POSTPARTUM POTATO PIEROGIES
044
You will need:
 
Shampoo
Soap
Clean clothes
1 box frozen potato pierogies
Sour cream
Applesauce
1 onion
Butter
It’s been three months since you forced an eight pounder into the world through your ravaged vaginal tract. You haven’t showered in a month, and in that time you’ve eaten nothing but lousy TV dinners brought home to you by your baby’s useless father. Oh, and the occasional spoonful of chocolate syrup. It’s pierogi time!
 
Making pierogies is an extremely time-consuming process, and Lord knows you don’t have the energy or fortitude for such a task.
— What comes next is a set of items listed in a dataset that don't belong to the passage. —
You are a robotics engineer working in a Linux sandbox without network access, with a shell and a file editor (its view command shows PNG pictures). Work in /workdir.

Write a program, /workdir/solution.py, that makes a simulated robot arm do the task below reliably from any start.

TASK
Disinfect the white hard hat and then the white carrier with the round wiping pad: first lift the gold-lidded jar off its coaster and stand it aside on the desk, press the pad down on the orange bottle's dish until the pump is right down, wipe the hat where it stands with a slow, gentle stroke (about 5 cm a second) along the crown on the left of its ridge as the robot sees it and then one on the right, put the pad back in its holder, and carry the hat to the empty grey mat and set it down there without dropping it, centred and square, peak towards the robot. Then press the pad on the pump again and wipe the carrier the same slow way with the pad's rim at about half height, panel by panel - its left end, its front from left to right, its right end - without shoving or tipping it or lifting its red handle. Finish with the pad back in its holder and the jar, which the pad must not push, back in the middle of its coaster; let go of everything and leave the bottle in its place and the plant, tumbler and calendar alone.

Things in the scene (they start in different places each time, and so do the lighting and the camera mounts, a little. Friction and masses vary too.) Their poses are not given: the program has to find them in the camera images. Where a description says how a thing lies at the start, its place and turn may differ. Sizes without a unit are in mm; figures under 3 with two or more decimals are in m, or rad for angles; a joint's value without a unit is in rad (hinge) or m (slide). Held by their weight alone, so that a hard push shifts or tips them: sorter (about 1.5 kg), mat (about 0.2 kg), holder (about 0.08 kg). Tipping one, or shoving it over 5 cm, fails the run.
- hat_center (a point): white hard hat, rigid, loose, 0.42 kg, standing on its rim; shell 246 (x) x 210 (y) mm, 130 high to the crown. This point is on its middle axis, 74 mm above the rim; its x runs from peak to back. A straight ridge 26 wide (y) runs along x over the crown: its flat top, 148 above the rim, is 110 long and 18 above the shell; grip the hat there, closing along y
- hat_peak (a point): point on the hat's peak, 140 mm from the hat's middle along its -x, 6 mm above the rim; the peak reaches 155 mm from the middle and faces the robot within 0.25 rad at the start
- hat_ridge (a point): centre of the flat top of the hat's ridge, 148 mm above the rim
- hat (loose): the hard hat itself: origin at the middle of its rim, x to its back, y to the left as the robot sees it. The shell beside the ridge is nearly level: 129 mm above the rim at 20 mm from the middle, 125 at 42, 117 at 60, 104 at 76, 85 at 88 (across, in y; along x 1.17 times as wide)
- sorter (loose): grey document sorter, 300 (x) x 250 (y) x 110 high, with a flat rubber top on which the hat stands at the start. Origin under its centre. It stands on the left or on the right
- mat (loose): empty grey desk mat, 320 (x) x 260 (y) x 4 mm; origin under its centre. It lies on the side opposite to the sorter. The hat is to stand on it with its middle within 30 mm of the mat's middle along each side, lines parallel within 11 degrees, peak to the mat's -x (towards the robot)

Luckily, frozen pierogies are available almost everywhere, and they are good enough for a depressive slob like you.
 
First things first: Strap baby into car seat or bouncy chair; stick it in a drawer, if you must—whatever you have to do to take a shower, because you stink. Make sure to scrub clumps of dried spit-up from back of hair. And use soap. Please.
 
After shower, put on clean clothes. It wouldn’t hurt to brush your hair either. Also, a little eyeliner goes a long way. Remove hospital ID bracelet.
 
Slice onion very thin and fry in butter over low heat. Add pierogies to pan and cook until nice and brownish. Serve with applesauce and sour cream; realize the baby isn’t going to cry itself to death if you put her down for a minute while you enjoy a glass of wine and dream about nannies and boarding school.